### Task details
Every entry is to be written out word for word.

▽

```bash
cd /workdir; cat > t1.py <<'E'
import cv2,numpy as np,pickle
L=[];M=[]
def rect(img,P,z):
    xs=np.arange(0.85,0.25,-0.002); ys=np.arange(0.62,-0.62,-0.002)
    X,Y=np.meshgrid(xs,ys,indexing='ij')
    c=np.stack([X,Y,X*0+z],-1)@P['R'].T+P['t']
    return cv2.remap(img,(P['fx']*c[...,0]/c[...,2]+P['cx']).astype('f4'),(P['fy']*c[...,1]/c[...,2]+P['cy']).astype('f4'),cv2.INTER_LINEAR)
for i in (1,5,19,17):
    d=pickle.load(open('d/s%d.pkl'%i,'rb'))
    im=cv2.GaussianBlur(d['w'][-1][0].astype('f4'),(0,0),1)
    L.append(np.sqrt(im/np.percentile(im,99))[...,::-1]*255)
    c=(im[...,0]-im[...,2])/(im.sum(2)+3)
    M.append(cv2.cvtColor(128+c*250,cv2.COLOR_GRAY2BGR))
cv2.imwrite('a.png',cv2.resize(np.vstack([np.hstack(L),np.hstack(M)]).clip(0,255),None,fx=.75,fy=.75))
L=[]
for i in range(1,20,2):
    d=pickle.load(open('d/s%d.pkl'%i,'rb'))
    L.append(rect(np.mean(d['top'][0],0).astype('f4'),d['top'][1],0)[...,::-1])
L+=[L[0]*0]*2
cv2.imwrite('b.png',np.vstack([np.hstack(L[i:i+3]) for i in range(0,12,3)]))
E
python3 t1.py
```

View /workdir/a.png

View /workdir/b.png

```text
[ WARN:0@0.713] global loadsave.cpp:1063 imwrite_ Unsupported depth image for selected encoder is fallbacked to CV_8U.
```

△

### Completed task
```bash
cd /workdir; cat > t1.py <<'E'
import cv2,numpy as np,pickle
L=[];M=[]
def rect(img,P,z):
    xs=np.arange(0.85,0.25,-0.002); ys=np.arange(0.62,-0.62,-0.002)
    X,Y=np.meshgrid(xs,ys,indexing='ij')
    c=np.stack([X,Y,X*0+z],-1)@P['R'].T+P['t']
    return cv2.remap(img,(P['fx']*c[...,0]/c[...,2]+P['cx']).astype('f4'),(P['fy']*c[...,1]/c[...,2]+P['cy']).astype('f4'),cv2.INTER_LINEAR)
for i in (1,5,19,17):
    d=pickle.load(open('d/s%d.pkl'%i,'rb'))
    im=cv2.GaussianBlur(d['w'][-1][0].astype('f4'),(0,0),1)
    L.append(np.sqrt(im/np.percentile(im,99))[...,::-1]*255)
    c=(im[...,0]-im[...,2])/(im.sum(2)+3)
    M.append(cv2.cvtColor(128+c*250,cv2.COLOR_GRAY2BGR))
cv2.imwrite('a.png',cv2.resize(np.vstack([np.hstack(L),np.hstack(M)]).clip(0,255),None,fx=.75,fy=.75))
L=[]
for i in range(1,20,2):
    d=pickle.load(open('d/s%d.pkl'%i,'rb'))
    L.append(rect(np.mean(d['top'][0],0).astype('f4'),d['top'][1],0)[...,::-1])
L+=[L[0]*0]*2
cv2.imwrite('b.png',np.vstack([np.hstack(L[i:i+3]) for i in range(0,12,3)]))
E
python3 t1.py
```

View /workdir/a.png

View /workdir/b.png

```text
[ WARN:0@0.713] global loadsave.cpp:1063 imwrite_ Unsupported depth image for selected encoder is fallbacked to CV_8U.
```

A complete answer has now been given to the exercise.